Historians who write about sex in the 1800s sometimes present it as having different layers—with The Busy Fleas and Concerns about Girls on Bikes being examples of two very different layers. Here are a few more layers that make sex in the 1800s all the more interesting:

What percentage of American women could even get on a bicycle in the 1800s when our physicians were prescribing large amounts of opium and morphine for everything from headaches and depression to menstrual pain and sleepless nights? By 1872, a half million pounds of opium poppies were being legally processed in America each year, and the morphine that came from them was being used like Tylenol and Prozac are today. By 1898, a new wonder drug called heroin was being billed as a totally safe, non-addictive substitute for opium and morphine.

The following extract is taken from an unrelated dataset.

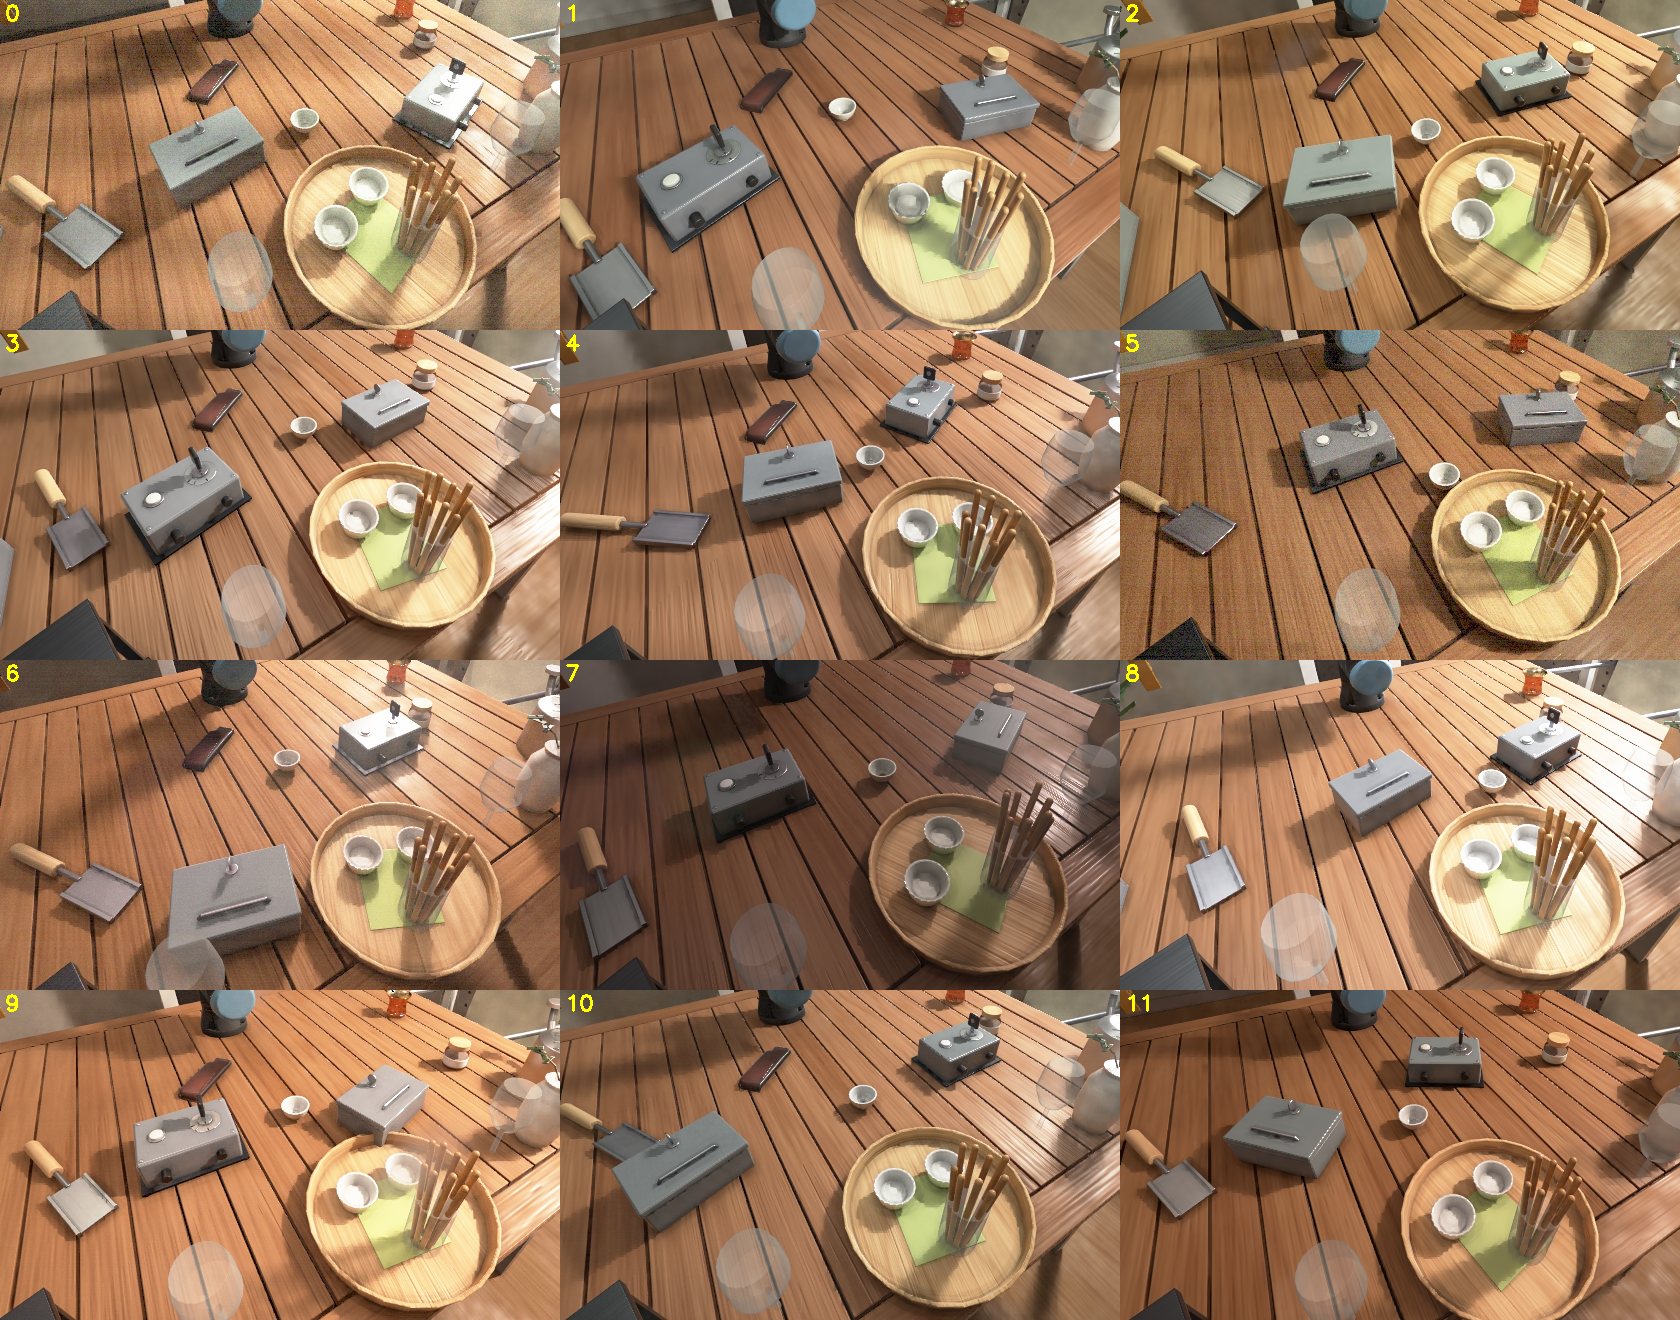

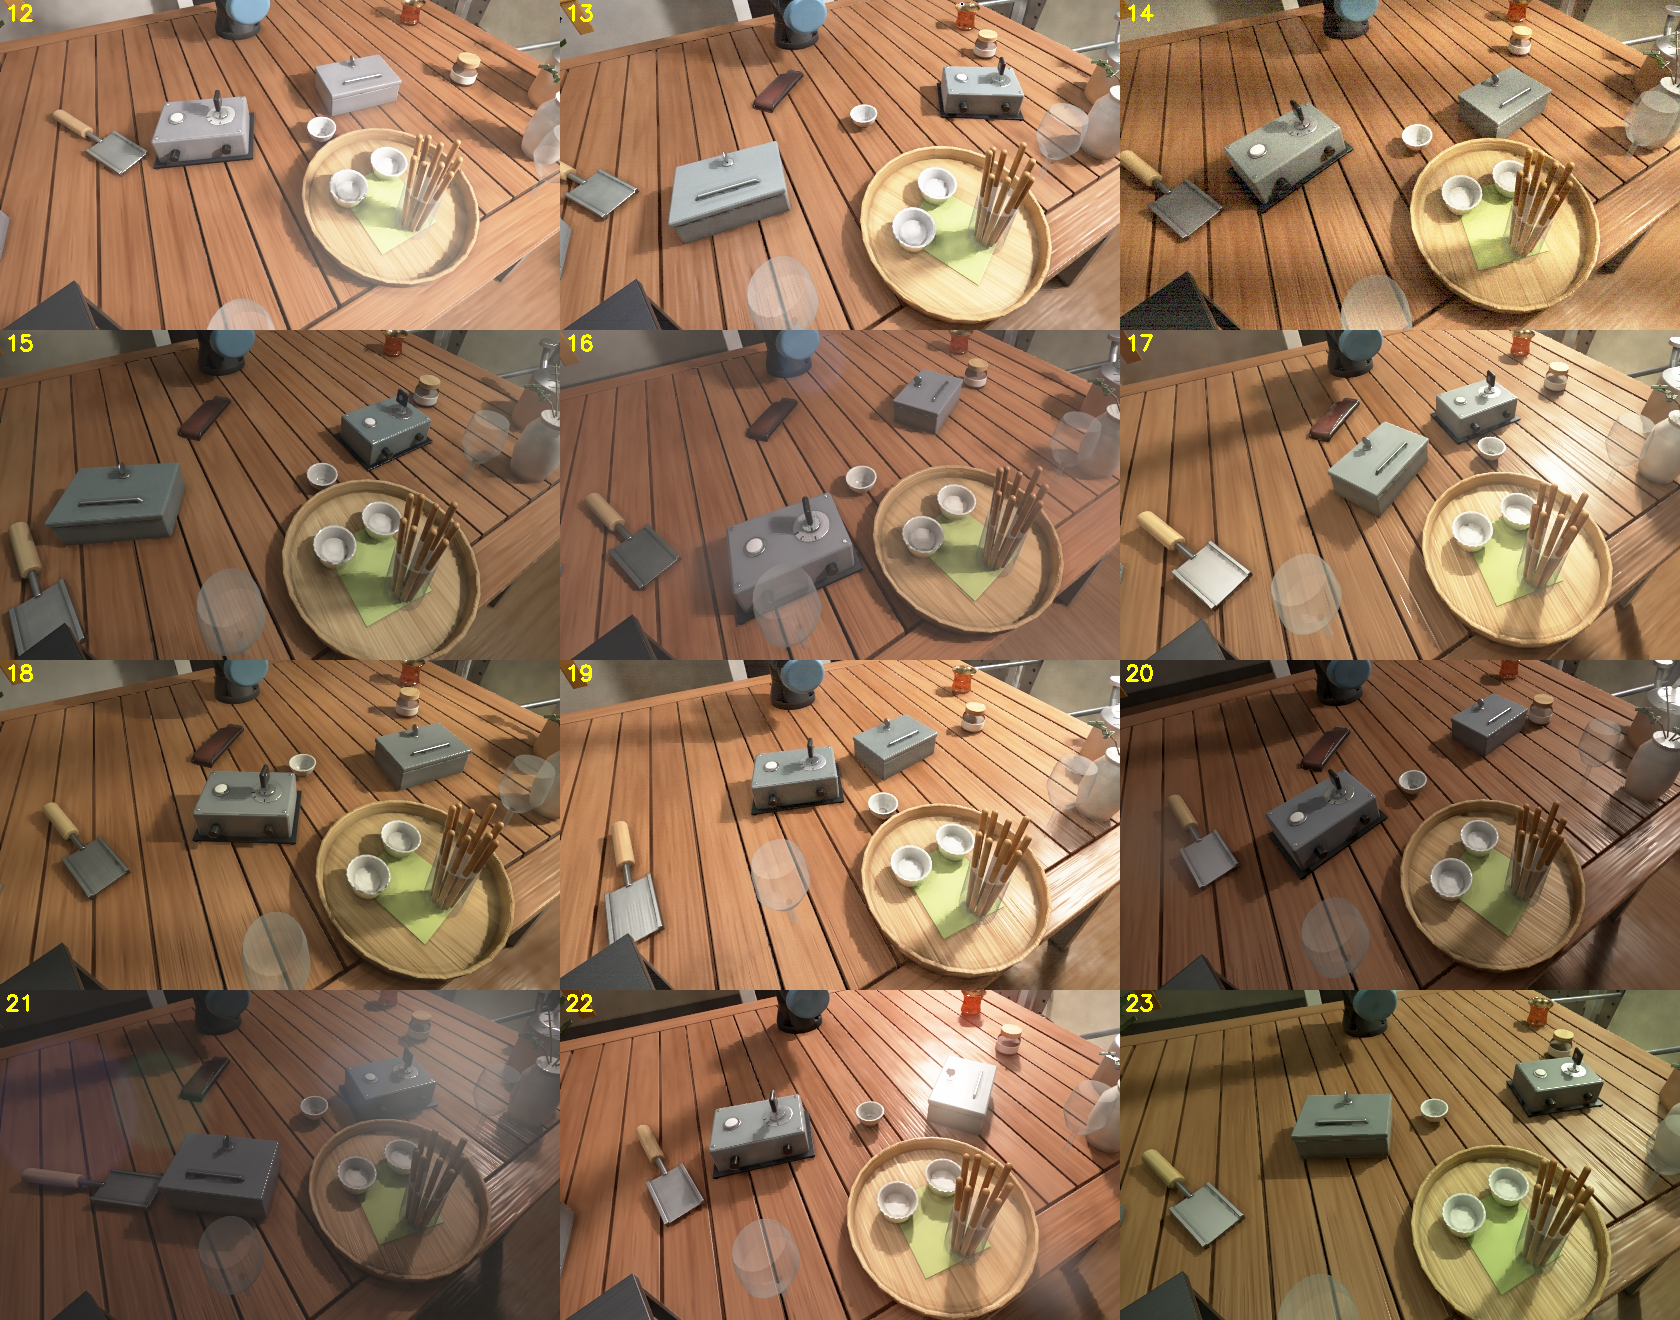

Narcotics were more often prescribed for women, who took them at home, while men seemed to prefer alcohol, which they consumed in more public settings like saloons and concert halls.

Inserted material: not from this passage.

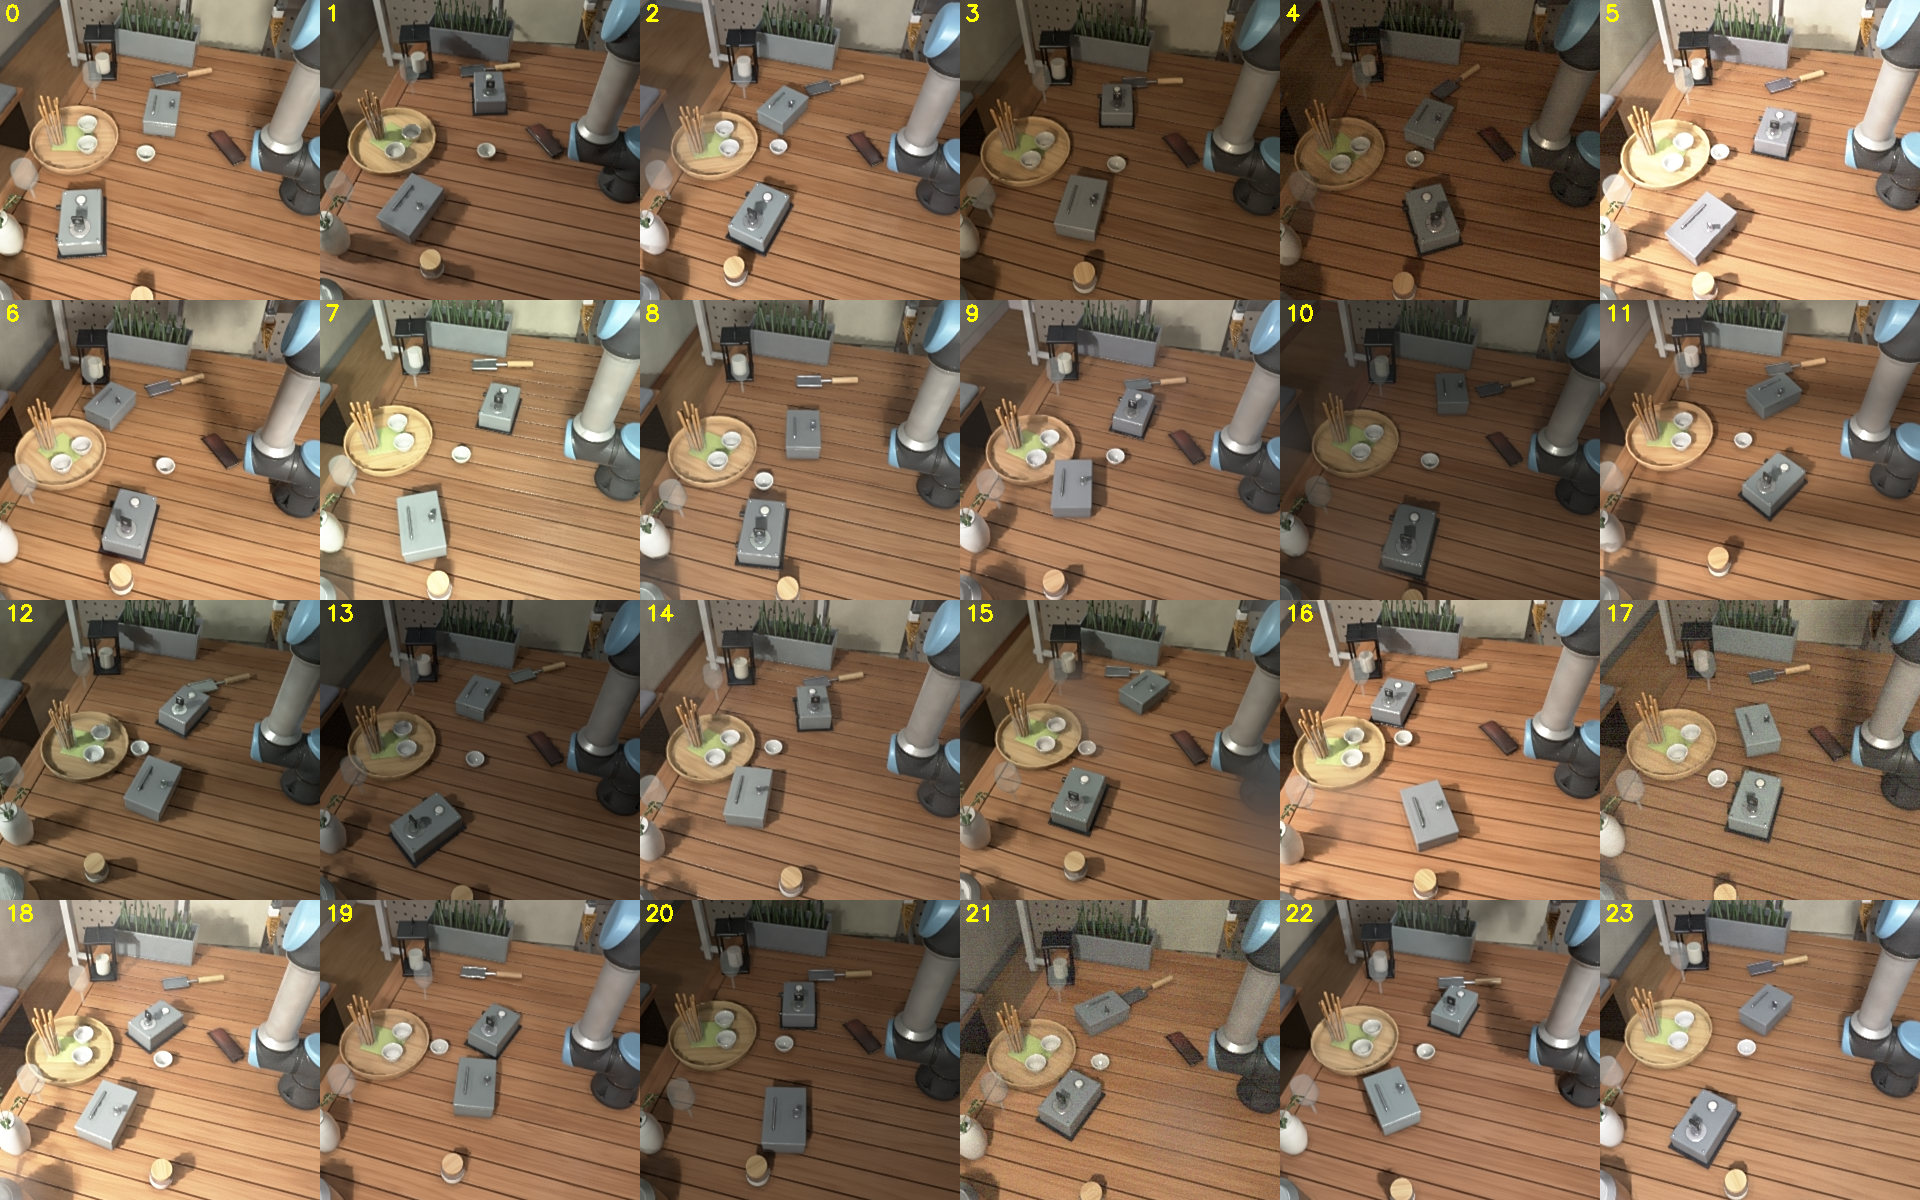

We know today that morphine-based drugs do a serious number on the human sex drive. We also know that between the years of 1886 and 1906 there was so much cocaine in Coca Cola that people who had a second eight-ounce glass risked a cocaine overdose. Hashish was not exactly in short supply, and amphetamines were racing their way into the drug scene. All of this while the average American man was drinking up to a half a pint of liquor daily.

So how do you discuss sex in the 1800s without taking into account how many men and women were under the influence of drugs or alcohol? We’ll never have an answer, but good luck understanding sex in the 1800s without considering it. (One of the first questions a sex therapist asks a patient today is if they are taking any drugs that might be impacting their sex drive.)

And how do we handle knowing that sex-for-sale was such a central part of our culture when our country considered itself to be the home of Christian values, a fortress of fundamentalism, and site of frequent Evangelical revivals? Perhaps the drugs and alcohol helped us deal with our contradictions!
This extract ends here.